Friday, May 5, 2017

Github pages, fast free static sites on github.

GitHub pages, fast, free, static sites on GitHub.

Looks like it has been almost a year since I blogged anything here. I have a bunch of stuff I wanted to write about but haven't gotten around to it.

On a related note, I've started playing with github pages. These aren't easy to explain if you aren't coming from the right place. It could probably be said this is of most interest to developers. However these are probably of most interest to anyone who likes to use some flavor of markdown to quickly and easily edit text.

GitHub's documentation pages for this are a bit scattered.  They don't really get to the point. Hopefully this won't sound like an ad.

GitHub Pages - What they are

  • A free, static, web site for yourself at username.github.io  
  • A free, static, web site for your project at username.github.io/reponame
    • You get one site per github.com repo that is part of you repo, either in the docs directory or as a separate branch, gh-pages.
  • Easy -  That is if you like to use some flavor of markdown to edit text files instead of dealing with HTML. You aren't restricted to plain text, or just markdown, you can stick html or other into you repo.
  • A templated site with prebuilt templates for a consistent look and feel. GitHub use Jekyll, a static web site generation tool, to turn your text files and the template you select into a web site.  Jekyll runs on on GitHub's servers to build your site after you commit changes.
  • A site with no setup and no tools required - You can do everything from the github.com web interface.  Nothing else is required.  Of course, you can still work on your local machine with your choice of tools, since your web site is just another git repo, or part of your existing git repo.
  • A "development environment" for your site, also no setup required.  Your site is a just a git repo hosted on github with all the things that come with it, revision control, rollbacks, change tracking, issue tracking, etc.

GitHub Pages - What they aren't:

  • A full web hosting account where you can run code to dynamically create pages, host a database, have email accounts, etc.
  • A tool to be used by someone that isn't comfortable with the basic concepts of:
    • source code control
    • markdown
    • what happens at "build time" vs. "run time".
  •  likely to get broken into - your pages are a static site generated at "build time", so there is very little "attack surface" to be exploited. 

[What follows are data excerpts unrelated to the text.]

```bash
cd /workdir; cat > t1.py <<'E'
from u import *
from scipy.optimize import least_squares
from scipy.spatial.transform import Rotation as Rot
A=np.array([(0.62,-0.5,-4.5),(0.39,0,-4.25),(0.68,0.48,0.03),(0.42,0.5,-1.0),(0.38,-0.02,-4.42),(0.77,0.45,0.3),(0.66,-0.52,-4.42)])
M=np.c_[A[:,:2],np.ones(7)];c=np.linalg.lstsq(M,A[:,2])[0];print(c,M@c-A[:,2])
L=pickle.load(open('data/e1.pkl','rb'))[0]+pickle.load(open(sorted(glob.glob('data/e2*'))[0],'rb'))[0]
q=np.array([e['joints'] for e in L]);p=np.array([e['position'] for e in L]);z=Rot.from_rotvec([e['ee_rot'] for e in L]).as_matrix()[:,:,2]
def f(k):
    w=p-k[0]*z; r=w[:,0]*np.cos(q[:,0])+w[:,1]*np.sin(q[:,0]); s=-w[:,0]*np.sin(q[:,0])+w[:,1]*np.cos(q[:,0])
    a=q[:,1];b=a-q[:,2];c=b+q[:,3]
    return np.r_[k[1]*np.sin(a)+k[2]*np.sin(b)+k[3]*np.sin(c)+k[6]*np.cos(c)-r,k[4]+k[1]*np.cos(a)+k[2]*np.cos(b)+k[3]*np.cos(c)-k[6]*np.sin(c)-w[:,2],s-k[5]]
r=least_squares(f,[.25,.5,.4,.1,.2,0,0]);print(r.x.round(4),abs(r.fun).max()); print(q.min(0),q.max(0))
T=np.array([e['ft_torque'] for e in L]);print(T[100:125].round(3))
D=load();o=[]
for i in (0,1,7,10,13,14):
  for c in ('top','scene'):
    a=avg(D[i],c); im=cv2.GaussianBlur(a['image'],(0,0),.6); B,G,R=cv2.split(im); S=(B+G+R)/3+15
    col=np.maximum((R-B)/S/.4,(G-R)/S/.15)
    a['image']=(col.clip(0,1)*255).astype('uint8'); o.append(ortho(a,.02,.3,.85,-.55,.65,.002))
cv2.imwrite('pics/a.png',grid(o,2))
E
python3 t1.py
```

 What can I do with a static site?

 This is something you either wrap your mind around or you don't.  There is plenty you can do with a static site that doesn't run any code. There is also plenty you can't do with it.   If you want WordPress, or a CMS, or some other app, get a web hosting account, try AWS, OpenShift, Google Compute Platform etc.   However I've seen a lot of "dynamic" sites that didn't need to be dynamic.

There is quite a bit that you can do at site build time.  There is also quite a bit that can be done but having processes that generate content that goes into your repo for displaying on your static site.